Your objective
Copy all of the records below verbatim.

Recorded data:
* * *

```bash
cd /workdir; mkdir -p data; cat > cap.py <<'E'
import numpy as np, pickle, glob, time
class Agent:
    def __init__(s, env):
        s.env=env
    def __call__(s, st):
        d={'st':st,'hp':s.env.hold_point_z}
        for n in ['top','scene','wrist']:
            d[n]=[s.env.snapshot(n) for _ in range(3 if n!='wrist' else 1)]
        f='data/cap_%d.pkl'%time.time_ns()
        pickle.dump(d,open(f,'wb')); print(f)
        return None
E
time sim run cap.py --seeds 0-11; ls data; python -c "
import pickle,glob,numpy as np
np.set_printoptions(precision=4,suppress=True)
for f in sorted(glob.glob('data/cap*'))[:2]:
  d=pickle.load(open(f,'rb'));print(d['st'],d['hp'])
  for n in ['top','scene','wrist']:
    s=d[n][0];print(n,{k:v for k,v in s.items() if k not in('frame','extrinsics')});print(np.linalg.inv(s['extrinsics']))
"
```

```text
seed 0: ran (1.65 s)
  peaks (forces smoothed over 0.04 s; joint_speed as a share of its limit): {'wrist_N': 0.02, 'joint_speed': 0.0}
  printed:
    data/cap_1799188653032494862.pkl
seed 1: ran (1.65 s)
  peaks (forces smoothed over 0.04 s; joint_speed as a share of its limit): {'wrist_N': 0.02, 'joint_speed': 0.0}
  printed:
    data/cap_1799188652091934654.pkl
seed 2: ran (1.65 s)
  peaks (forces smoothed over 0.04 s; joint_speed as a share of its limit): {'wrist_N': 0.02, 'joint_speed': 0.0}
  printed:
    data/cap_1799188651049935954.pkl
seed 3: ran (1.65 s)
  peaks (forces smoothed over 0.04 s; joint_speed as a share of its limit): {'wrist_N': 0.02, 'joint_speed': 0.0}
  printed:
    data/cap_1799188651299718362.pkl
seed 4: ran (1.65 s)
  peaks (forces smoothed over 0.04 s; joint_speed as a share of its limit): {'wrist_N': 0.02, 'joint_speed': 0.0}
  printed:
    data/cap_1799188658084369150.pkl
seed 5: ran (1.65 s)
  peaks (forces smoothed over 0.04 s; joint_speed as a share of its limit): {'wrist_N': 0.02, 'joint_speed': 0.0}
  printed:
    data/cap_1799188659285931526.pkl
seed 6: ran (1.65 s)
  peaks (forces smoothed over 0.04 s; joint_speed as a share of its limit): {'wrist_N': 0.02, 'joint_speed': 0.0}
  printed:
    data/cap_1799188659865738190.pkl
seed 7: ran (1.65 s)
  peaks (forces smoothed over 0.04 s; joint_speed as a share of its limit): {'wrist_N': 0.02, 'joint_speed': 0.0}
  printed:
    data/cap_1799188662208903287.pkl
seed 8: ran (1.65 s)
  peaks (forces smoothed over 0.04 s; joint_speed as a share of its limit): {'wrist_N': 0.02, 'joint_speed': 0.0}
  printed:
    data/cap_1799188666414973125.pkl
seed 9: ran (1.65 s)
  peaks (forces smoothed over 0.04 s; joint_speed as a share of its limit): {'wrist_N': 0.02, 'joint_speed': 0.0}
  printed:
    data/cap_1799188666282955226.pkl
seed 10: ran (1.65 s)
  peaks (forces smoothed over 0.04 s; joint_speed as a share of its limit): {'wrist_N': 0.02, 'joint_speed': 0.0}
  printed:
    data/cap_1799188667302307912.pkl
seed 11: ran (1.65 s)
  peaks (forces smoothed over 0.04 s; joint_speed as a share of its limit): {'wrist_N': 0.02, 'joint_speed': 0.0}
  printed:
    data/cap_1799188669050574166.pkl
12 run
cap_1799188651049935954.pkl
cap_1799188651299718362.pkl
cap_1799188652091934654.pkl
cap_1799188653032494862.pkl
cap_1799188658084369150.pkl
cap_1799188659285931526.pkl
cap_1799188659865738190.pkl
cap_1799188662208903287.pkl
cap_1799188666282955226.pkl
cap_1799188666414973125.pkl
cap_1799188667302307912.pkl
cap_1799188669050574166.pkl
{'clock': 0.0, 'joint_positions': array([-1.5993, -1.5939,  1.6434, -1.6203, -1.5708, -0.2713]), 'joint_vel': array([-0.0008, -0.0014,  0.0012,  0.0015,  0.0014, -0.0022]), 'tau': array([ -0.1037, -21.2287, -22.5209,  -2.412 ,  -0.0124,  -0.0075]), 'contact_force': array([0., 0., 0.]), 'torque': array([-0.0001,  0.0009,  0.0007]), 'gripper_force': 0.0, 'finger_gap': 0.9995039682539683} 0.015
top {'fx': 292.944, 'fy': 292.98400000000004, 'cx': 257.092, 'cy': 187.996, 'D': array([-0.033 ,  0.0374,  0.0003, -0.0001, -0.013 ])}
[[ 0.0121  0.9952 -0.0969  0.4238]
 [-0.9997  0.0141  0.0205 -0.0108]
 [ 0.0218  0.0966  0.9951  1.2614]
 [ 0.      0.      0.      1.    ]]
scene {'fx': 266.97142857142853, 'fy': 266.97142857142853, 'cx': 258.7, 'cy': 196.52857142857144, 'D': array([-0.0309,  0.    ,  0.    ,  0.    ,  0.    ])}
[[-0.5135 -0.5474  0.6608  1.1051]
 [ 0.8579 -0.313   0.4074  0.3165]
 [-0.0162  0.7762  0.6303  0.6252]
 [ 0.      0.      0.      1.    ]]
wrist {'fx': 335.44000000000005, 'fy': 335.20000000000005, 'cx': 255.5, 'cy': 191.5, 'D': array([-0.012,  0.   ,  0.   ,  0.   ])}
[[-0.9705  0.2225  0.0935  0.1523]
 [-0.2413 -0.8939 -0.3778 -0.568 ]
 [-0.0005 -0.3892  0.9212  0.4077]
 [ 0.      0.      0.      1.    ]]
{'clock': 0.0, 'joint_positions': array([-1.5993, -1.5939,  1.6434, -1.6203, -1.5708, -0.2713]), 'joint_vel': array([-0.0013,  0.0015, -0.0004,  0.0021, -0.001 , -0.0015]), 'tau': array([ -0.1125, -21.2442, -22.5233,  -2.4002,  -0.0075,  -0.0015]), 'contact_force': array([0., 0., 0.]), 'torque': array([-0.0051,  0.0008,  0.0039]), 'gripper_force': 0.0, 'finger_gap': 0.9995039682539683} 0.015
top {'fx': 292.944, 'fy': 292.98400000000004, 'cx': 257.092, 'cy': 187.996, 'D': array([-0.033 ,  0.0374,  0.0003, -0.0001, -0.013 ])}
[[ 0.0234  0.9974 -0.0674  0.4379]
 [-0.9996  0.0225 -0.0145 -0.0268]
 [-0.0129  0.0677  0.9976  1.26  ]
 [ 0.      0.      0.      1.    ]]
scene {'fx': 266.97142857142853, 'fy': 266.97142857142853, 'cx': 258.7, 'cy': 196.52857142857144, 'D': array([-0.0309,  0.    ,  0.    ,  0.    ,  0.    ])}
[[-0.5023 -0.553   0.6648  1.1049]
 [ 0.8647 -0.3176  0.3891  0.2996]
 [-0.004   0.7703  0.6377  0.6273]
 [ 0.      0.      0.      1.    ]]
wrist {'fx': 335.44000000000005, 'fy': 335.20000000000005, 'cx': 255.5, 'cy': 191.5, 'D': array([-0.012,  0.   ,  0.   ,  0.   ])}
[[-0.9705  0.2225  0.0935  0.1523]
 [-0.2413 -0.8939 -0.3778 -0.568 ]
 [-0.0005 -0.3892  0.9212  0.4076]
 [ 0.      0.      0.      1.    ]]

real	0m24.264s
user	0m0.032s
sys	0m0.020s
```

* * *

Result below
```bash
cd /workdir; mkdir -p data; cat > cap.py <<'E'
import numpy as np, pickle, glob, time
class Agent:
    def __init__(s, env):
        s.env=env
    def __call__(s, st):
        d={'st':st,'hp':s.env.hold_point_z}
        for n in ['top','scene','wrist']:
            d[n]=[s.env.snapshot(n) for _ in range(3 if n!='wrist' else 1)]
        f='data/cap_%d.pkl'%time.time_ns()
        pickle.dump(d,open(f,'wb')); print(f)
        return None
E
time sim run cap.py --seeds 0-11; ls data; python -c "
import pickle,glob,numpy as np
np.set_printoptions(precision=4,suppress=True)
for f in sorted(glob.glob('data/cap*'))[:2]:
  d=pickle.load(open(f,'rb'));print(d['st'],d['hp'])
  for n in ['top','scene','wrist']:
    s=d[n][0];print(n,{k:v for k,v in s.items() if k not in('frame','extrinsics')});print(np.linalg.inv(s['extrinsics']))
"
```

```text
seed 0: ran (1.65 s)
  peaks (forces smoothed over 0.04 s; joint_speed as a share of its limit): {'wrist_N': 0.02, 'joint_speed': 0.0}
  printed:
    data/cap_1799188653032494862.pkl
seed 1: ran (1.65 s)
  peaks (forces smoothed over 0.04 s; joint_speed as a share of its limit): {'wrist_N': 0.02, 'joint_speed': 0.0}
  printed:
    data/cap_1799188652091934654.pkl
seed 2: ran (1.65 s)
  peaks (forces smoothed over 0.04 s; joint_speed as a share of its limit): {'wrist_N': 0.02, 'joint_speed': 0.0}
  printed:
    data/cap_1799188651049935954.pkl
seed 3: ran (1.65 s)
  peaks (forces smoothed over 0.04 s; joint_speed as a share of its limit): {'wrist_N': 0.02, 'joint_speed': 0.0}
  printed:
    data/cap_1799188651299718362.pkl
seed 4: ran (1.65 s)
  peaks (forces smoothed over 0.04 s; joint_speed as a share of its limit): {'wrist_N': 0.02, 'joint_speed': 0.0}
  printed:
    data/cap_1799188658084369150.pkl
seed 5: ran (1.65 s)
  peaks (forces smoothed over 0.04 s; joint_speed as a share of its limit): {'wrist_N': 0.02, 'joint_speed': 0.0}
  printed:
    data/cap_1799188659285931526.pkl
seed 6: ran (1.65 s)
  peaks (forces smoothed over 0.04 s; joint_speed as a share of its limit): {'wrist_N': 0.02, 'joint_speed': 0.0}
  printed:
    data/cap_1799188659865738190.pkl
seed 7: ran (1.65 s)
  peaks (forces smoothed over 0.04 s; joint_speed as a share of its limit): {'wrist_N': 0.02, 'joint_speed': 0.0}
  printed:
    data/cap_1799188662208903287.pkl
seed 8: ran (1.65 s)
  peaks (forces smoothed over 0.04 s; joint_speed as a share of its limit): {'wrist_N': 0.02, 'joint_speed': 0.0}
  printed:
    data/cap_1799188666414973125.pkl
seed 9: ran (1.65 s)
  peaks (forces smoothed over 0.04 s; joint_speed as a share of its limit): {'wrist_N': 0.02, 'joint_speed': 0.0}
  printed:
    data/cap_1799188666282955226.pkl
seed 10: ran (1.65 s)
  peaks (forces smoothed over 0.04 s; joint_speed as a share of its limit): {'wrist_N': 0.02, 'joint_speed': 0.0}
  printed:
    data/cap_1799188667302307912.pkl
seed 11: ran (1.65 s)
  peaks (forces smoothed over 0.04 s; joint_speed as a share of its limit): {'wrist_N': 0.02, 'joint_speed': 0.0}
  printed:
    data/cap_1799188669050574166.pkl
12 run
cap_1799188651049935954.pkl
cap_1799188651299718362.pkl
cap_1799188652091934654.pkl
cap_1799188653032494862.pkl
cap_1799188658084369150.pkl
cap_1799188659285931526.pkl
cap_1799188659865738190.pkl
cap_1799188662208903287.pkl
cap_1799188666282955226.pkl
cap_1799188666414973125.pkl
cap_1799188667302307912.pkl
cap_1799188669050574166.pkl
{'clock': 0.0, 'joint_positions': array([-1.5993, -1.5939,  1.6434, -1.6203, -1.5708, -0.2713]), 'joint_vel': array([-0.0008, -0.0014,  0.0012,  0.0015,  0.0014, -0.0022]), 'tau': array([ -0.1037, -21.2287, -22.5209,  -2.412 ,  -0.0124,  -0.0075]), 'contact_force': array([0., 0., 0.]), 'torque': array([-0.0001,  0.0009,  0.0007]), 'gripper_force': 0.0, 'finger_gap': 0.9995039682539683} 0.015
top {'fx': 292.944, 'fy': 292.98400000000004, 'cx': 257.092, 'cy': 187.996, 'D': array([-0.033 ,  0.0374,  0.0003, -0.0001, -0.013 ])}
[[ 0.0121  0.9952 -0.0969  0.4238]
 [-0.9997  0.0141  0.0205 -0.0108]
 [ 0.0218  0.0966  0.9951  1.2614]
 [ 0.      0.      0.      1.    ]]
scene {'fx': 266.97142857142853, 'fy': 266.97142857142853, 'cx': 258.7, 'cy': 196.52857142857144, 'D': array([-0.0309,  0.    ,  0.    ,  0.    ,  0.    ])}
[[-0.5135 -0.5474  0.6608  1.1051]
 [ 0.8579 -0.313   0.4074  0.3165]
 [-0.0162  0.7762  0.6303  0.6252]
 [ 0.      0.      0.      1.    ]]
wrist {'fx': 335.44000000000005, 'fy': 335.20000000000005, 'cx': 255.5, 'cy': 191.5, 'D': array([-0.012,  0.   ,  0.   ,  0.   ])}
[[-0.9705  0.2225  0.0935  0.1523]
 [-0.2413 -0.8939 -0.3778 -0.568 ]
 [-0.0005 -0.3892  0.9212  0.4077]
 [ 0.      0.      0.      1.    ]]
{'clock': 0.0, 'joint_positions': array([-1.5993, -1.5939,  1.6434, -1.6203, -1.5708, -0.2713]), 'joint_vel': array([-0.0013,  0.0015, -0.0004,  0.0021, -0.001 , -0.0015]), 'tau': array([ -0.1125, -21.2442, -22.5233,  -2.4002,  -0.0075,  -0.0015]), 'contact_force': array([0., 0., 0.]), 'torque': array([-0.0051,  0.0008,  0.0039]), 'gripper_force': 0.0, 'finger_gap': 0.9995039682539683} 0.015
top {'fx': 292.944, 'fy': 292.98400000000004, 'cx': 257.092, 'cy': 187.996, 'D': array([-0.033 ,  0.0374,  0.0003, -0.0001, -0.013 ])}
[[ 0.0234  0.9974 -0.0674  0.4379]
 [-0.9996  0.0225 -0.0145 -0.0268]
 [-0.0129  0.0677  0.9976  1.26  ]
 [ 0.      0.      0.      1.    ]]
scene {'fx': 266.97142857142853, 'fy': 266.97142857142853, 'cx': 258.7, 'cy': 196.52857142857144, 'D': array([-0.0309,  0.    ,  0.    ,  0.    ,  0.    ])}
[[-0.5023 -0.553   0.6648  1.1049]
 [ 0.8647 -0.3176  0.3891  0.2996]
 [-0.004   0.7703  0.6377  0.6273]
 [ 0.      0.      0.      1.    ]]
wrist {'fx': 335.44000000000005, 'fy': 335.20000000000005, 'cx': 255.5, 'cy': 191.5, 'D': array([-0.012,  0.   ,  0.   ,  0.   ])}
[[-0.9705  0.2225  0.0935  0.1523]
 [-0.2413 -0.8939 -0.3778 -0.568 ]
 [-0.0005 -0.3892  0.9212  0.4076]
 [ 0.      0.      0.      1.    ]]

real	0m24.264s
user	0m0.032s
sys	0m0.020s
```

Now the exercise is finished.